HR, 20-05-2008, nr. 08/01379 H
ECLI:NL:HR:2008:BD1944
- Instantie
Hoge Raad (Strafkamer)
- Datum
20-05-2008
- Zaaknummer
08/01379 H
- LJN
BD1944
- Vakgebied(en)
Strafprocesrecht (V)
- Brondocumenten en formele relaties
ECLI:NL:HR:2008:BD1944, Uitspraak, Hoge Raad (Strafkamer), 20‑05‑2008; (Herziening)
- Vindplaatsen
Uitspraak 20‑05‑2008
Inhoudsindicatie
Herziening. Het in de aanvrage gestelde behelst niet een beroep op een feitelijke omstandigheid a.b.i. art. 457.1.2º Sv, terwijl de aanvrage evenmin een opgave van bewijsmiddelen bevat waaruit van zodanige omstandigheid kan blijken. De aanvrage is daarom niet-ontvankelijk.
20 mei 2008
Strafkamer
nr. 08/01379 H
SM
Hoge Raad der Nederlanden
Arrest
op een aanvrage tot herziening van een in kracht van gewijsde gegaan arrest van het Gerechtshof te 's-Gravenhage van 17 maart 2005, nummer 22/005478-04, ingediend door:
[Aanvrager], geboren te [geboorteplaats] op [geboortedatum] 1948, wonende te [woonplaats].
1. De uitspraak waarvan herziening is gevraagd
Het Hof heeft in hoger beroep - met vernietiging van een vonnis van de Rechtbank te Rotterdam van 6 september 2004 - de aanvrager ter zake van "in strijd met een hem bij wettelijk voorschrift opgelegde verplichting opzettelijk nalaten tijdig de benodigde gegevens te verstrekken, terwijl dat kan strekken tot bevoordeling van zichzelf, en terwijl hij redelijkerwijs moest vermoeden dat de gegevens van belang zijn voor de vaststelling van zijn recht op een verstrekking" veroordeeld tot een gevangenisstraf voor de duur van vier maanden, voorwaardelijk met een proeftijd van twee jaren.
2. De aanvrage tot herziening
De aanvrage tot herziening is aan dit arrest gehecht en maakt daarvan deel uit.
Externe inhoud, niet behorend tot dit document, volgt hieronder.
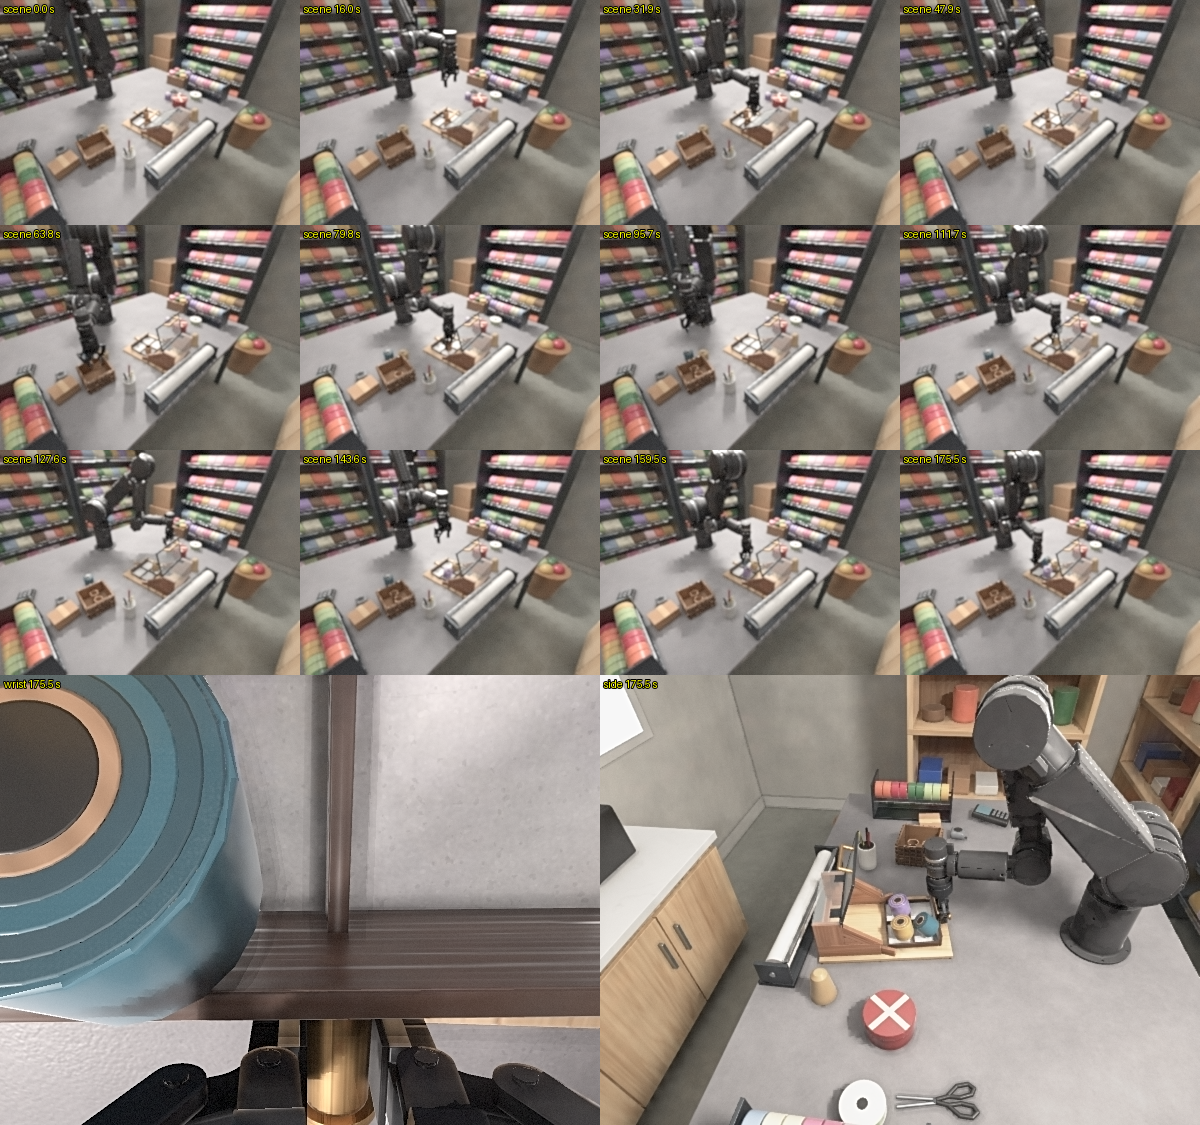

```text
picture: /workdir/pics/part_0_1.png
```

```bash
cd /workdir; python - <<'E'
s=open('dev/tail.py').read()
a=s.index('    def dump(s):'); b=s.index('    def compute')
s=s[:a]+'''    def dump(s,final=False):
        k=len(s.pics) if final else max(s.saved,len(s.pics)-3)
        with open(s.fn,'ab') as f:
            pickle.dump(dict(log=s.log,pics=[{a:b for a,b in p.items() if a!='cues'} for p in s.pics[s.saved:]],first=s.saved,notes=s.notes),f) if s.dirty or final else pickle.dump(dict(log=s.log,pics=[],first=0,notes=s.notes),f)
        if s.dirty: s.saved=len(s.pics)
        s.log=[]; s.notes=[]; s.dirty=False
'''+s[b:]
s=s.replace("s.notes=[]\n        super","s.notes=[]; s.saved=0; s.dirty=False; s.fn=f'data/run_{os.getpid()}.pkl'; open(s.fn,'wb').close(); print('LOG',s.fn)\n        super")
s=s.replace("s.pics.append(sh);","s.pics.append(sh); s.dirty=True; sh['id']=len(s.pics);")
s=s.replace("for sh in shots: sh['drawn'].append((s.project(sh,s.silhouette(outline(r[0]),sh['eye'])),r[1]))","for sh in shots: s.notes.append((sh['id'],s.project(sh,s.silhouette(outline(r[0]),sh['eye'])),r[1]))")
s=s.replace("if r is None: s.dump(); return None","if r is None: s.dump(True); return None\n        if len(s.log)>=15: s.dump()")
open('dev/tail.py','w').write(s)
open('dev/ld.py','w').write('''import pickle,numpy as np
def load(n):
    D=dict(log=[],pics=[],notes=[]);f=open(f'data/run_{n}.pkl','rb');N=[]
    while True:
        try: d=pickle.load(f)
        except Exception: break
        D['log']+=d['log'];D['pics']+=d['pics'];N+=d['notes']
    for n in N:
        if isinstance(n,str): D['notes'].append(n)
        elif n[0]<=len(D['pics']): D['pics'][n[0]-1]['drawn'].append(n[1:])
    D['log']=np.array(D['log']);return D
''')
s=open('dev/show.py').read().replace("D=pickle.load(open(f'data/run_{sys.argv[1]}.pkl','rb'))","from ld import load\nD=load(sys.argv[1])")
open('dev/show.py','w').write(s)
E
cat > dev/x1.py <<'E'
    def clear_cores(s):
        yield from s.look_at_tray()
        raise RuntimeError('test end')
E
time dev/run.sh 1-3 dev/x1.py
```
3. Beoordeling van de aanvrage
3.1. Als grondslag voor een herziening kunnen, voor zover hier van belang, krachtens het eerste lid, aanhef en onder 2° van art. 457 Sv slechts dienen een of meer door een opgave van bewijsmiddelen gestaafde omstandigheden van feitelijke aard die bij het onderzoek op de terechtzitting niet zijn gebleken en die het ernstig vermoeden wekken dat, waren zij bekend geweest, het onderzoek der zaak zou hebben geleid hetzij tot vrijspraak van de veroordeelde, hetzij tot ontslag van rechtsvervolging, hetzij tot niet-ontvankelijkverklaring van het openbaar ministerie, hetzij tot toepasselijk-verklaring van een minder zware strafbepaling.
3.2. Art. 459 Sv schrijft voor dat de aanvrage tot herziening inhoudt de omstandigheid als hiervoor bedoeld, waarop zij steunt, en verder een opgave bevat van de bewijsmiddelen waaruit van die omstandigheid kan blijken.
3.3. Het in de aanvrage gestelde behelst niet een beroep op een feitelijke omstandigheid als hiervoor bedoeld, terwijl de aanvrage evenmin een opgave van bewijsmiddelen bevat waaruit van zodanige omstandigheid kan blijken. De aanvrage kan daarom, gelet op het bepaalde in de art. 459 en 460 Sv, niet worden ontvangen.
4. Beslissing
De Hoge Raad verklaart de aanvrage niet-ontvankelijk.
Dit arrest is gewezen door de vice-president F.H. Koster als voorzitter, en de raadsheren J.P. Balkema en A.J.A. van Dorst, in bijzijn van de waarnemend griffier J.D.M. Hart, en uitgesproken op 20 mei 2008.